American military officer and telecommunications engineer (1904–1975)

Reeder Nichols (1 February 1904 – 25 May 1975) was an American military officer and telecommunications engineer.

== Early life and education ==
Reeder Glenn Nichols was born on February 1, 1904, to John Martin Nichols and Zether Murphy in Florence, Alabama. At age 16 he left Alabama in search of employment and joined the US Marine Corps, as an enlisted man, at age 19 in 1923.

After service in the Dominican Republic, he joined the crew of the USS Seattle in April 1925 and spent two and a half years on board that ship, as a radio operator under the command of Lieutenant Commander Fred Schnell. The Seattle formed part of the large American fleet that visited Australia and other South Pacific locations in 1925.

In 1928 he was the sole survivor of a Marine Corps aircraft crash near File, Virginia whilst en route to Nicaragua. In August 1929 he left active service in the Marine Corps as a Sergeant.

== Early 1930s ==
Following his Marine Corps service, Nichols worked at Miami for Pan American Airways but left in early 1930 to work with the opposition New York, Rio, and Buenos Aires Line, installing and overseeing the installation of 29 radio stations throughout South America. After a brief period as operations manager for Century Airlines he became involved, in 1932, in a partnership with Bill Lear, Fred Schnell (his former commanding officer) and Warren Knotts, forming Lear Developments Inc. According to Raschke the firm "began building aircraft receivers, in batches of twenty-five, similar to those used by commercial airlines".

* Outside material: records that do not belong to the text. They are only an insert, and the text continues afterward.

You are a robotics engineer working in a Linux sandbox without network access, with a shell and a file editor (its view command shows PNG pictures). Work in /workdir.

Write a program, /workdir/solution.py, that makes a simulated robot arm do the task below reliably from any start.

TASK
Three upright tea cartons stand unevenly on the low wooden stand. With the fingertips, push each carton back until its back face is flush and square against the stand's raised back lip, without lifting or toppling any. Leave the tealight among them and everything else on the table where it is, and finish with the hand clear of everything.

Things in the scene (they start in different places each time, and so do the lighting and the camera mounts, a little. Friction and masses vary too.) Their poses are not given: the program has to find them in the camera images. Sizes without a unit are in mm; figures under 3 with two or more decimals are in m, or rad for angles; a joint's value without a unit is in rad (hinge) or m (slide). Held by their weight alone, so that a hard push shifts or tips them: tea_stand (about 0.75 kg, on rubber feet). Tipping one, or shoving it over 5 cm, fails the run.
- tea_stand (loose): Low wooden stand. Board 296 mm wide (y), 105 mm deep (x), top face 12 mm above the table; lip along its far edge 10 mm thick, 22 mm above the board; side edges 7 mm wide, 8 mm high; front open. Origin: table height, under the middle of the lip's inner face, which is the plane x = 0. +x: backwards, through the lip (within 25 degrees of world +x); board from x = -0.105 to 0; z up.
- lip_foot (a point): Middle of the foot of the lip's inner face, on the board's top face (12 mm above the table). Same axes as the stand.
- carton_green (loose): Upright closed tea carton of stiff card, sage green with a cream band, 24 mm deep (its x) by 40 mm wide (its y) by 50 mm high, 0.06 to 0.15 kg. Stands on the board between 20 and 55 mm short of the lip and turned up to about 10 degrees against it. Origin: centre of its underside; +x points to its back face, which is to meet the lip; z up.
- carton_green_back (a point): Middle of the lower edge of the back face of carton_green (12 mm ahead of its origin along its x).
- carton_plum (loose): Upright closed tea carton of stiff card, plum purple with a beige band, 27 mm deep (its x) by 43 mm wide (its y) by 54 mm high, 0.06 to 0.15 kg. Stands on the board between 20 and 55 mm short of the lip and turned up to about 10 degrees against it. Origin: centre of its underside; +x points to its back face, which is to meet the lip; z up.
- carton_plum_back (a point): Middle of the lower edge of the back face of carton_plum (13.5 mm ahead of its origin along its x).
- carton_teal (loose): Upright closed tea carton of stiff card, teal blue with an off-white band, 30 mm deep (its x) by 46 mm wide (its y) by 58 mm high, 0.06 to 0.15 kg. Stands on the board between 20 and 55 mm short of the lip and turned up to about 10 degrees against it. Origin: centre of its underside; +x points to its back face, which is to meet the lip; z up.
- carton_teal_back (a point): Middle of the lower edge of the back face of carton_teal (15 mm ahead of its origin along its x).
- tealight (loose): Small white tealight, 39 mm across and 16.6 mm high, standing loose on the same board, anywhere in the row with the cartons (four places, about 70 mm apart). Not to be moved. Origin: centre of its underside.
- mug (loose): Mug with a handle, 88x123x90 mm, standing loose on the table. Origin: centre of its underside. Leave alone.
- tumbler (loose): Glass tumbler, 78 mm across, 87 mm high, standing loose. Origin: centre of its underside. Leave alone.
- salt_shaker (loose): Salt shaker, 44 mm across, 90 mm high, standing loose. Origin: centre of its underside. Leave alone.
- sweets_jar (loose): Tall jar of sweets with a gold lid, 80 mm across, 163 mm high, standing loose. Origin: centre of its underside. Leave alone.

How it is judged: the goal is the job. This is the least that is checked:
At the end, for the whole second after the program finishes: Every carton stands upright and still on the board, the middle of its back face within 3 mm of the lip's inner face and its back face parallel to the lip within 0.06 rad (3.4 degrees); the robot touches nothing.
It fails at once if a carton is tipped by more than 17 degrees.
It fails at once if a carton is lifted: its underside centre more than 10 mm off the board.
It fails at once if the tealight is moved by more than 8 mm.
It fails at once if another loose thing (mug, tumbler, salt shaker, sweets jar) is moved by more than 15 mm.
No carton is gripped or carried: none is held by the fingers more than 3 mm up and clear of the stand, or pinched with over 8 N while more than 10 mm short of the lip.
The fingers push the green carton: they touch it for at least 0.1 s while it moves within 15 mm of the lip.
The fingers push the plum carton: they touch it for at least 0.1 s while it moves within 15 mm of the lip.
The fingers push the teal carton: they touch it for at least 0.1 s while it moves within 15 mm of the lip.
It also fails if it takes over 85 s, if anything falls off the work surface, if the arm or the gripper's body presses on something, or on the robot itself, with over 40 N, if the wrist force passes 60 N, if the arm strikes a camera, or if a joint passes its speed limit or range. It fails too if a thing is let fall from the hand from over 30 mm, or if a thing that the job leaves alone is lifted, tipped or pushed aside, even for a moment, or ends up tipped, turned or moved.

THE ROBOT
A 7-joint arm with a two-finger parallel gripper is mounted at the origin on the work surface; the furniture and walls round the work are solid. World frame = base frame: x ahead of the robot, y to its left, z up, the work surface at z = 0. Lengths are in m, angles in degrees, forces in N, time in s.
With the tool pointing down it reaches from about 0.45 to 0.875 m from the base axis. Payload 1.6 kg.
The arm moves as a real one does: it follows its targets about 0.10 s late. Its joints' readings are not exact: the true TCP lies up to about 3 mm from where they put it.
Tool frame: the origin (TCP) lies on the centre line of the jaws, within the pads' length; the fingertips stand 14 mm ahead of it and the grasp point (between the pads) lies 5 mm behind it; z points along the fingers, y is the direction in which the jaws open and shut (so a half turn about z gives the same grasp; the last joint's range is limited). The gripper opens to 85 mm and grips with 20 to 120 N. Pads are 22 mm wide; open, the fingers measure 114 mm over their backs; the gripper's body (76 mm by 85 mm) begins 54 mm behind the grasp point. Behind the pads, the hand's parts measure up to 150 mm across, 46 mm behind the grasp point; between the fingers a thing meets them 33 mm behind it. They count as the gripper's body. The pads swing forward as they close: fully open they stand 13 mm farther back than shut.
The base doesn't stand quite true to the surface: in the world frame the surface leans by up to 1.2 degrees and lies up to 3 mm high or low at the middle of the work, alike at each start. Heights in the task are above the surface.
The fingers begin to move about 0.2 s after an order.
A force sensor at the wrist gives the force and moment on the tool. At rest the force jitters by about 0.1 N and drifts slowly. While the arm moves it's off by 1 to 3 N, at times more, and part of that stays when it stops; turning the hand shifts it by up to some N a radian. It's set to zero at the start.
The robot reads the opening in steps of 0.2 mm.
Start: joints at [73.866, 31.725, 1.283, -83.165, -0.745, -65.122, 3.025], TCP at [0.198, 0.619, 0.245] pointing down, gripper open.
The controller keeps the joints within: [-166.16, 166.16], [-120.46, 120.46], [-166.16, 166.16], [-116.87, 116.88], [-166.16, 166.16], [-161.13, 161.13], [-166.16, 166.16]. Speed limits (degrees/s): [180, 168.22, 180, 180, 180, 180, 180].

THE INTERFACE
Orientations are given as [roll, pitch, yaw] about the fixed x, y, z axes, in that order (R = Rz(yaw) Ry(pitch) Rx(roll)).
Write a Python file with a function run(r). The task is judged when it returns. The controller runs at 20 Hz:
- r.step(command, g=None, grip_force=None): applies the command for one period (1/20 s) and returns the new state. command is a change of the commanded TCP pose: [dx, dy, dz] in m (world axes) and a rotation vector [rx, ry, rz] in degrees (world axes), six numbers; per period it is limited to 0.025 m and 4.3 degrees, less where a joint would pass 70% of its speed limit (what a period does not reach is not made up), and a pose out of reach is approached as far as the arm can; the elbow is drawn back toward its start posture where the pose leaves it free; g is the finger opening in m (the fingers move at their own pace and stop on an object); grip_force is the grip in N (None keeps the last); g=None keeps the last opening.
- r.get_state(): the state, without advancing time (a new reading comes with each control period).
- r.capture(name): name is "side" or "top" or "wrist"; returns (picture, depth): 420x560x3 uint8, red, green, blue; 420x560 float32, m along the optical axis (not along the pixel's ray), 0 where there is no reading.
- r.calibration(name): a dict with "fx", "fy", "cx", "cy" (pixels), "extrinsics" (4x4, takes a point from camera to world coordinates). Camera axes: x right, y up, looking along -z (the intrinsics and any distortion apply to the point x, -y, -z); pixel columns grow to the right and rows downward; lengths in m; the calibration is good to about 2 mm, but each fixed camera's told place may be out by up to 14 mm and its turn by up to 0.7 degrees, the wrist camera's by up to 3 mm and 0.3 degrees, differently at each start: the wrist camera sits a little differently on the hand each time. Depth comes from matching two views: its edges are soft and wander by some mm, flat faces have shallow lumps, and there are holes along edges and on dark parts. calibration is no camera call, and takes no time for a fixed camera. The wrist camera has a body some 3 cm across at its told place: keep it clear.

== MacRobertson Air Race ==
In late 1932 a group of businessmen in Melbourne, Australia conceived the idea of a London to Melbourne air race to celebrate the centenary of the founding of the latter city in 1934. They convinced the Australian confectionery magnate, Sir Macpherson Robertson to fund the race, offering prize money in two categories, speed and handicap, to placegetters. The famed American aviator Roscoe Turner was interested in participating in the forthcoming MacRobertson Air Race. According to Raschke Turner, who knew Lear, asked the latter to provide a radio receiver-transmitter, intercom and direction finder for the standard Boeing 247 transport he would fly in the race. Nichols and the team at Lear designed the transmitter for the race. The receiver had been developed by the US Navy. Nichols was engaged by Turner as the radio engineer for the race. Clyde Pangborn was engaged by Turner as his co-pilot.

During the course of the race Nichols set records for radio transmission from an aircraft, signaling the North American News Agency whilst over Europe and contacting Singapore via San Francisco whilst approaching the former city, with the Boeing flying on one engine. In addition, his radio equipment proved invaluable whilst the aircraft was lost, in locating, firstly, Allahabad in north India and, secondly, Charleville in Queensland, the latter with the assistance of a Royal Australian Air Force direction finding transmitter. Flying Magazine claimed that "much credit for the achievement must also be given to 'Nick' Nichols, a brilliant young radio engineer who tirelessly worked his direction finders and kept in touch with the entire world during this race". Ultimately the Boeing team reached Melbourne safely in 92 hours and 55 minutes in third place behind the British DH 88 Comet and the Dutch Douglas DC2.

== Late 1930s ==
Following the air race Nichols moved to Ireland for several months in early 1935 to work with Colonel James Fitzmaurice, famed aviator and intended starter in the MacRobertson race. By the end of the 1930s Nichols was Chief of the Radio and Electrical Section of the US Civil Aeronautics Administration. In that capacity he formed part of various crash investigation teams, notably that of the German Zeppelin Hindenburg. He also partnered with Clyde Pangborn again in an attempted trans-Atlantic crossing of Vincent Burnelli's Flying Wing. In addition he participated in the proving flight of the Boeing 314 Yankee Clipper, again across the Atlantic from Baltimore to Ireland. Nichols also authored the Pilots' Radio Manual in 1940, the standard text on the subject for many years.

== World War II ==

In early 1942 Nichols was assigned a direct commission (with the rank of Captain in the USAAF) and ordered to Melbourne, Australia to investigate the radio and electrical needs of Australian airfields. In that capacity he was introduced to General Douglas Macarthur in May 1942. Nichols had travelled from Washington, Macarthur from Bataan. Nichols subsequently travelled back to the US with an Australian engineer to order approximately a quarter billion $ (in 2024 values) worth of equipment, financed under the Lend-Lease Scheme.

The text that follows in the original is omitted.